Celui fait partie d’une série rare de moins de 100 pièces parce que la plaque supérieure est en une pièce et la flèche du pointeur du compteur est en noir.

On estime que 17.500 boitiers ont été construits sur ce modèle type 149 en un an.

Le choix de l’objectif et de l’obturation sur ce modèle était limité à un Schneider-Kreuznach Xenar de 50mm ouvrant à f 3,5 – le choix aurait pu être pire, le Schneider-Kreuznach Xenar a une très bonne réputation – dans un obturateur Compur. Quoiqu’on ait relevé quelques modèles avec un Kodak-Anastigmat-Ectar 50mm ouvrant à f3,5, toujours avec le même obturateur Compur, mais moins performant.

Puisque je le cite, cet obturateur permet des vitesses de 1s à 1/300s plus une pause B, sans retardateur.

L’armement se fait en baisant le petit levier autour du bloc optique/obturateur et on déclenche soit avec le déclencheur sur le capot, le déclencheur sur le bloc ou avec une commande à fil, qui se visse à côté du déclencheur du dessus.

Attention, selon l’habitude, un mécanisme de protection contre la double exposition est bien présent. Donc, sans film à l’intérieur, impossible de déclencher si vous ne faites pas tourner la molette d’entrainement dans la chambre. A retenir, en cas de besoin …

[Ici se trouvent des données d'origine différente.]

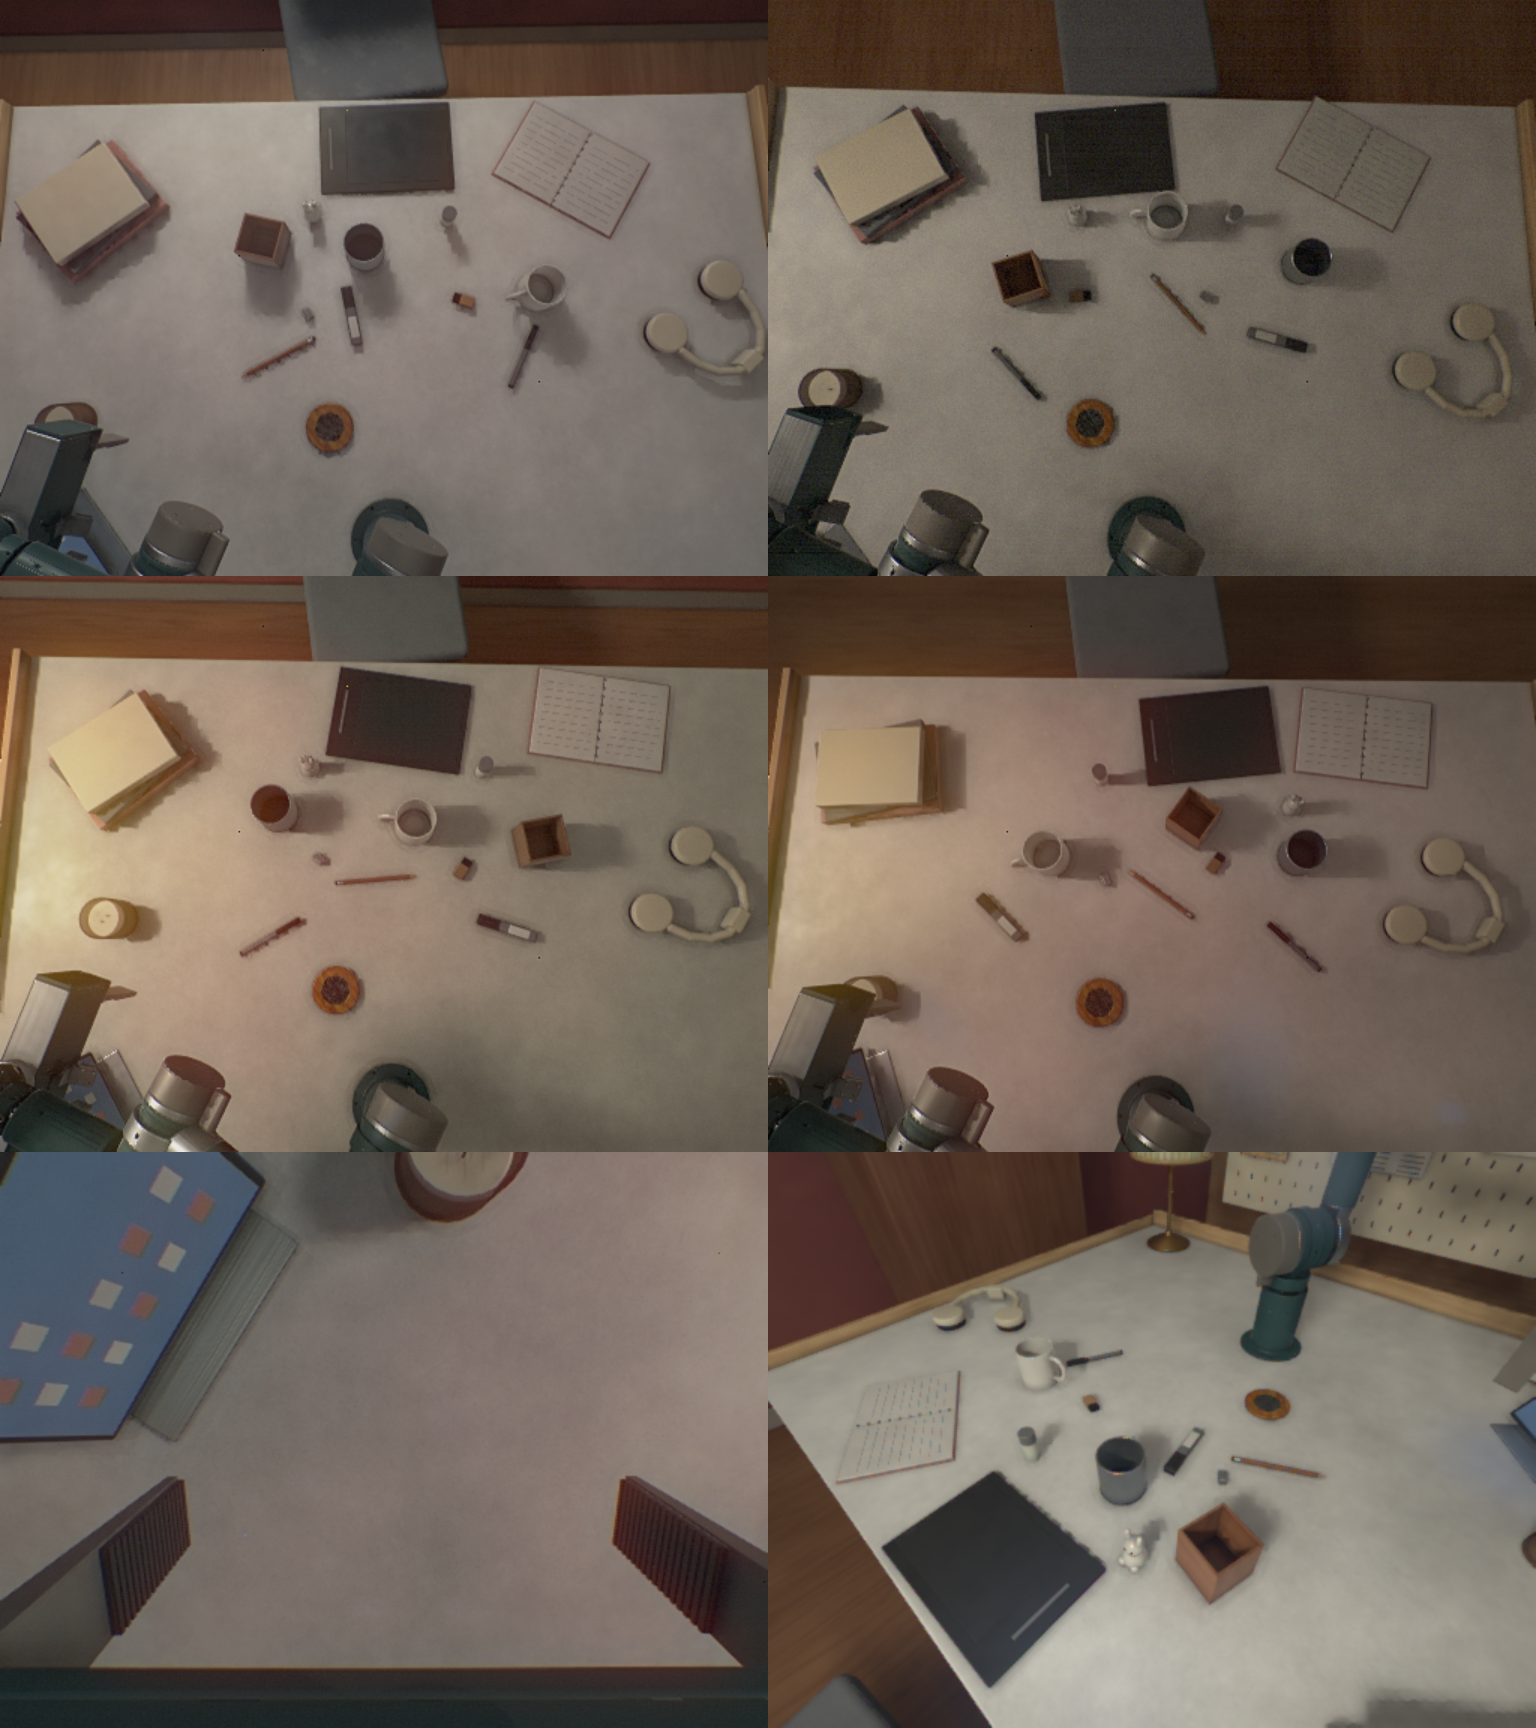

Replié (les Allemands appellent ces appareils des Klapp) il est tout petit et se glisse dans n’importe quelle (grande) poche ou petit sac. Ouvert, il est un peu plus profond car la porte s’ouvre vers la droite et permet de faire sortir un court soufflet.

Si vous voulez le replier, vous devrez d’abord mettre la distance sur l’infini puis appuyer sur les deux boutons en saillie sur les ciseaux qui tiennent le soufflet bien rigide, puis appuyer doucement sur la porte et la rabattre jusqu’à fermeture complète.

Franchement, il est même plus petit que l’Agfa Super Solinette que je vous présentais il y a peu.

Il lui manque, par rapport à celle-ci, un télémètre mais il est parfait pour travailler en zone focus : vous pouvez pré déterminer la distance avec le bouton fixé sur la couronne des distances (roue crantée contre le bloc) et l’ouverture, grâce à la languette sous le bloc et vous aurez l’indication d’une profondeur de champ utile. Un astucieux tableau, malheureusement placé sous l’appareil, vous indique celle-ci.

Son utilisation, vous l’avez compris est simple : tout est manuel et peut se régler du bout des doigts.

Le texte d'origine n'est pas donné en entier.